If paneling at the Aspen Institute or some such venue, she would be asked: So, tell us how you did it, girl! What’s Karen’s secret sauce? What are the methods and notions and strategies that you crafted and brainstormed and implemented to enlarge this company, and to make it an industry leader and on top of all that a place of seeming happiness? Or was it just luck?
No, it wasn’t luck. Nor was it conjured out of the ether: Ariel had a strong platform when Karen took over from its founder, her father, the late Jim Buchwald, who was determined that the company have an intentional culture and a happy workforce. He cared about his employees (and about America, too – Jim was a super patriot).
Karen built on that, and added her XX strength to the XY status quo. Her managerial style, and studied approach to seeing Ariel thrive, mixed common sense, humility, an embrace of responsibility, and realization that the office and the factory floor can be a happy place. It emphasized articulation and engagement and thinking, literally, about family. Someday, if business schools are lucky, if corporate America is lucky, she will write a book laying out her nuggets of wisdom. Until then, herewith we share a handful from a bounty she shared with us:
• Care about your employees. Don’t ignore the fact that they’re people and have the same feelings as you do.

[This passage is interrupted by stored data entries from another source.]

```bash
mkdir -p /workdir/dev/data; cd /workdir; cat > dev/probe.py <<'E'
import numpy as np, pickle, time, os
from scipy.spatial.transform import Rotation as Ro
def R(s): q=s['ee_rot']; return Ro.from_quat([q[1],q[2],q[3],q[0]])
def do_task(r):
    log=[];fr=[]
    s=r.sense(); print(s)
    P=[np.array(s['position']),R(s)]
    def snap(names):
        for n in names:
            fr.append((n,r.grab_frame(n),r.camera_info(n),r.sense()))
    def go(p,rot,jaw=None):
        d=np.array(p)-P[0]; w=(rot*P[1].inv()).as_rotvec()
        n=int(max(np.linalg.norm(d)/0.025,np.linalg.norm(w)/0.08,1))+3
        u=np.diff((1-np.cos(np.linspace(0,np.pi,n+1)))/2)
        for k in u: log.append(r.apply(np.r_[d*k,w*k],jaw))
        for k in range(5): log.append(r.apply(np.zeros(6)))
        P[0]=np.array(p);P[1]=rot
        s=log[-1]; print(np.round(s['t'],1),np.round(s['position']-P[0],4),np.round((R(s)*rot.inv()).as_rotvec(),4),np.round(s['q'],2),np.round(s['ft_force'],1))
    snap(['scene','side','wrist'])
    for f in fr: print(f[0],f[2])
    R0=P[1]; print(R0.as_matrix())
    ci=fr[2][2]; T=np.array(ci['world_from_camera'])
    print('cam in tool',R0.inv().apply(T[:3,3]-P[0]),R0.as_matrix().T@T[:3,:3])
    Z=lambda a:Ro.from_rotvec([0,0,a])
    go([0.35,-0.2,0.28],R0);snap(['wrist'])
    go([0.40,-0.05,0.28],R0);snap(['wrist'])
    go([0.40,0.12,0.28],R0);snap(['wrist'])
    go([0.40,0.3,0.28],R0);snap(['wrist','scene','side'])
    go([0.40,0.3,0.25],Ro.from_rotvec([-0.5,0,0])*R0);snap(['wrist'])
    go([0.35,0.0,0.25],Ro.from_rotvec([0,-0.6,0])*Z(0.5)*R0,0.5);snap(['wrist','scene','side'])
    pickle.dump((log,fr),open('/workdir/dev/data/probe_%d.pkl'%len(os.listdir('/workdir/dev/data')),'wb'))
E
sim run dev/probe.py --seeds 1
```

• Understand that your employees are counting on you to do what’s best for them and the company. Their lives are dependent on what you do. You’re responsible to and for them.

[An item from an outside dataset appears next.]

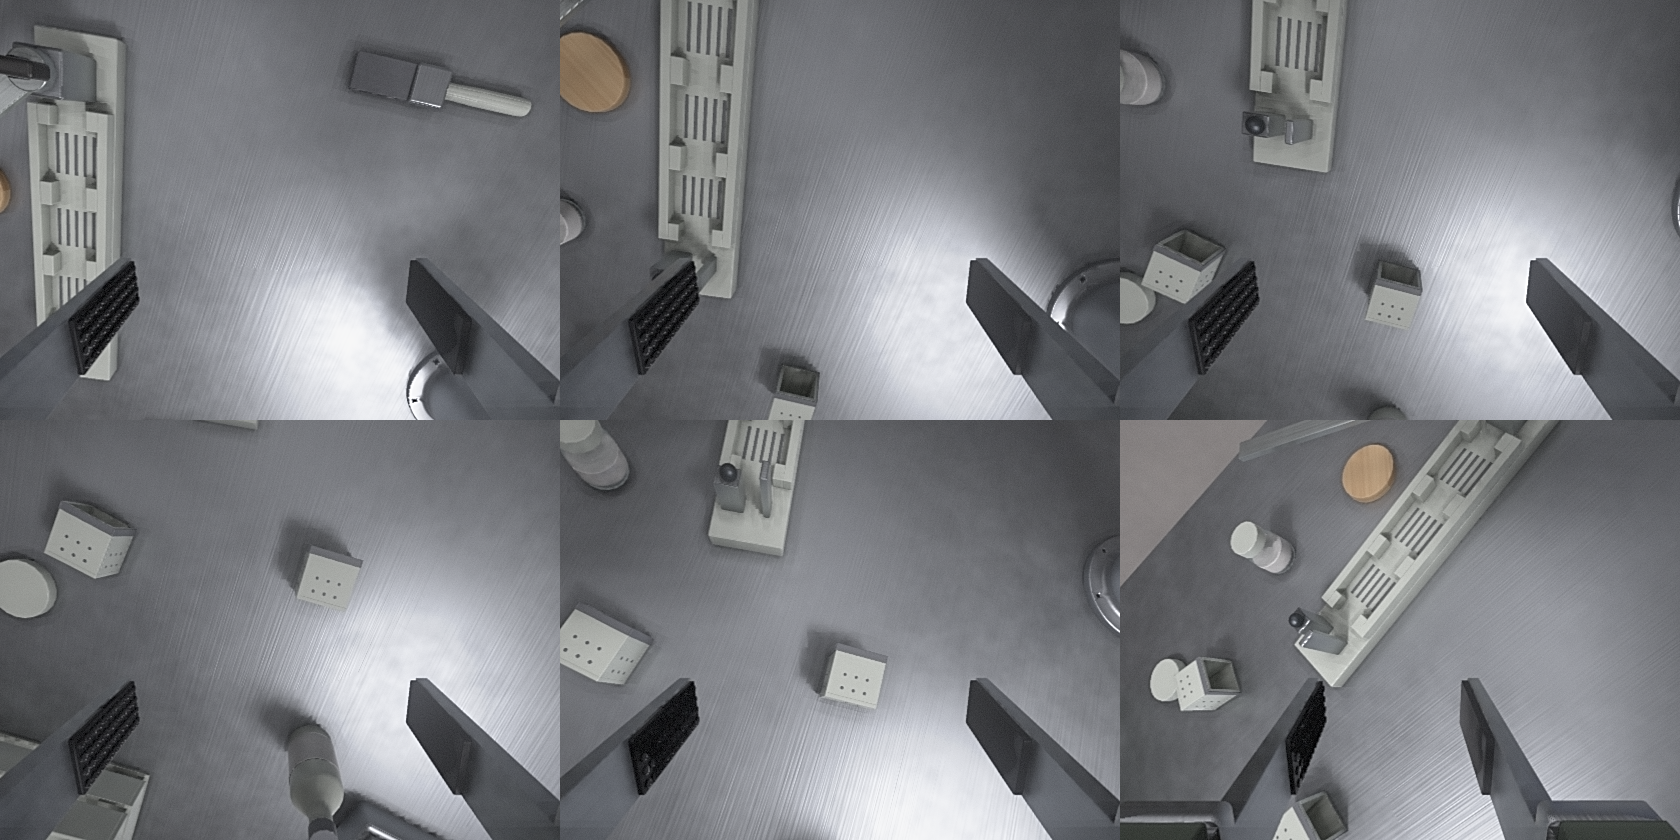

• Understand you must have a team of experts because you don’t know everything.
• Have at least two to three annual company meetings to share the state of the company, the market, the future as you see it. The underlying message is: I’m paying attention, I have a good team, and I’m watching out for all of you as best I can. Be genuine. Truly care. Do not tell your team everything as an order. Allow discussion. Pay attention to body language in order to spot disagreement.

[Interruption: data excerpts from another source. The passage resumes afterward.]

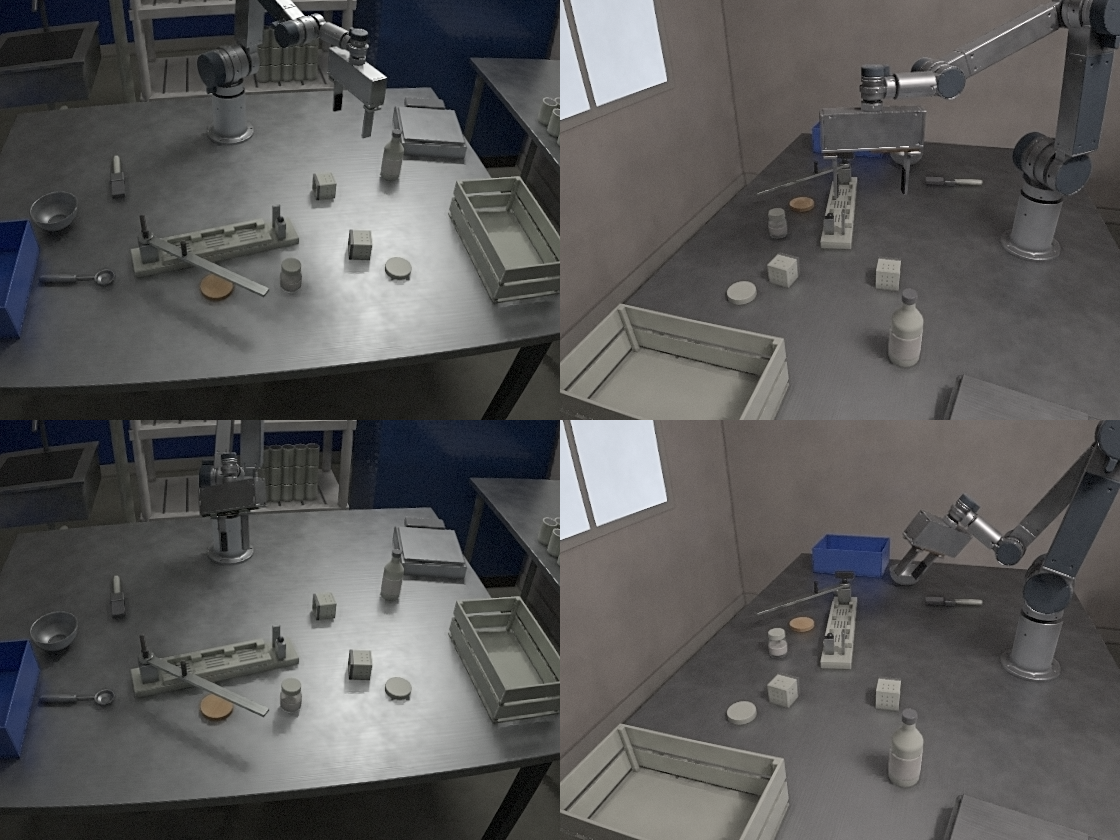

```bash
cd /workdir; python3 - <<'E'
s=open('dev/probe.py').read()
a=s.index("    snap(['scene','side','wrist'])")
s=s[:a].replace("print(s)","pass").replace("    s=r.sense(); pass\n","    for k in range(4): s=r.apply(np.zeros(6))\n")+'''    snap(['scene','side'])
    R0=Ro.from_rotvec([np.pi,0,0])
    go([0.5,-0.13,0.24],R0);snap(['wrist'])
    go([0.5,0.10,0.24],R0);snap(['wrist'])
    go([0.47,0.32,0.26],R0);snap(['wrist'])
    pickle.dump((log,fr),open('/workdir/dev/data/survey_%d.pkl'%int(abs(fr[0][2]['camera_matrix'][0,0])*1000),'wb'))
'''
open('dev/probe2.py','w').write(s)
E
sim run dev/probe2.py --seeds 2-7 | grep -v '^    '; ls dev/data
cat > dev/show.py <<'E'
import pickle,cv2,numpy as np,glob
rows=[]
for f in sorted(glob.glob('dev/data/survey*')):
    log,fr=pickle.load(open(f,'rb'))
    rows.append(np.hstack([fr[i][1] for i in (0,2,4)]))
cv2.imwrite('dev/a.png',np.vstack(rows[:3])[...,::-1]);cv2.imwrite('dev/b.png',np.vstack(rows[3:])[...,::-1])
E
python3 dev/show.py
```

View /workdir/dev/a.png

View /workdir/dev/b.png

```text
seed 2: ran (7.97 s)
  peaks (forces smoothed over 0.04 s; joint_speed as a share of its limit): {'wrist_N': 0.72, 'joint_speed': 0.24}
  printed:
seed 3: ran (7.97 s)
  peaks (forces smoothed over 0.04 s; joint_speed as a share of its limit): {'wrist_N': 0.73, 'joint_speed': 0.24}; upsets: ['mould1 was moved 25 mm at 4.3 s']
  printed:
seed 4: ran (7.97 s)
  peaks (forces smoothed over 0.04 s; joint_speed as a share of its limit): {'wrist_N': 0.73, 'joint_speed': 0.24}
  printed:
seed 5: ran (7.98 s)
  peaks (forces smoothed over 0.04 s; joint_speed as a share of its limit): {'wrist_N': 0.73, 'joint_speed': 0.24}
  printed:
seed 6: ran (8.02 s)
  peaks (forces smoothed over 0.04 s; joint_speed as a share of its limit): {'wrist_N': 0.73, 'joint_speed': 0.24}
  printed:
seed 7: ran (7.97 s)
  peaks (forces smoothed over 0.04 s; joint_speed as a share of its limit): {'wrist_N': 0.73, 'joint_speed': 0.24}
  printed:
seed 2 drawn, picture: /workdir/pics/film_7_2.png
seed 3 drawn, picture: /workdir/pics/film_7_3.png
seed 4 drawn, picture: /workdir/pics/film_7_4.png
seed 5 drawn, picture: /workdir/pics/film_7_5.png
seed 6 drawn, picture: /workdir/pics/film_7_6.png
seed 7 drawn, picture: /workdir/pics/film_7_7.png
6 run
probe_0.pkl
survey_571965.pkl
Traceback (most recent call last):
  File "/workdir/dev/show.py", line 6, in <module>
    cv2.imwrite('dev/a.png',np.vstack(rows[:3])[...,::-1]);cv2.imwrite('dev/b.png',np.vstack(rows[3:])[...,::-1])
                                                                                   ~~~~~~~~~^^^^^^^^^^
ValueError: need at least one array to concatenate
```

• Don’t surround yourself with yes men. And don’t forget that the spouses of your team members are the other half of your team. Value them and let them know you value them. The members of your team look to their partners to be their support, and to help them concentrate on their jobs because it’s impossible to have a full life alone.
• Do social activities with your team. Dinners, sporting events, travel, dance lessons — whatever you think will be fun and will allow people to see each other as friends. Not everyone will like each other equally, but they will understand the whole person, not just the work person. Include spouses when appropriate. Your people go home and talk about the people they work with. It’s helpful to get a spouse’s perspective.
Who wouldn’t want to work for an intentional company like that? And who wouldn’t be proud, even thrilled, to live in a country where we are blessed to have such intentional, generous, and patriotic — and consequential! — people like Karen Wright. Blessings counted!
Whether the 70-something, community-loving, country-adoring, George Washington BFF agent of generosity and business genius has a post-Ariel next big act is unknown. But we do indeed hope for and await Karen Wright 2.0. And while hoping and awaiting, we will also be celebrating, on this July 4, not only the anniversary of our Independence, but the birthday of this (with apologies to Mr. Cohan) real live niece of our Uncle Sam.
Happy birthday, Karen. And many more.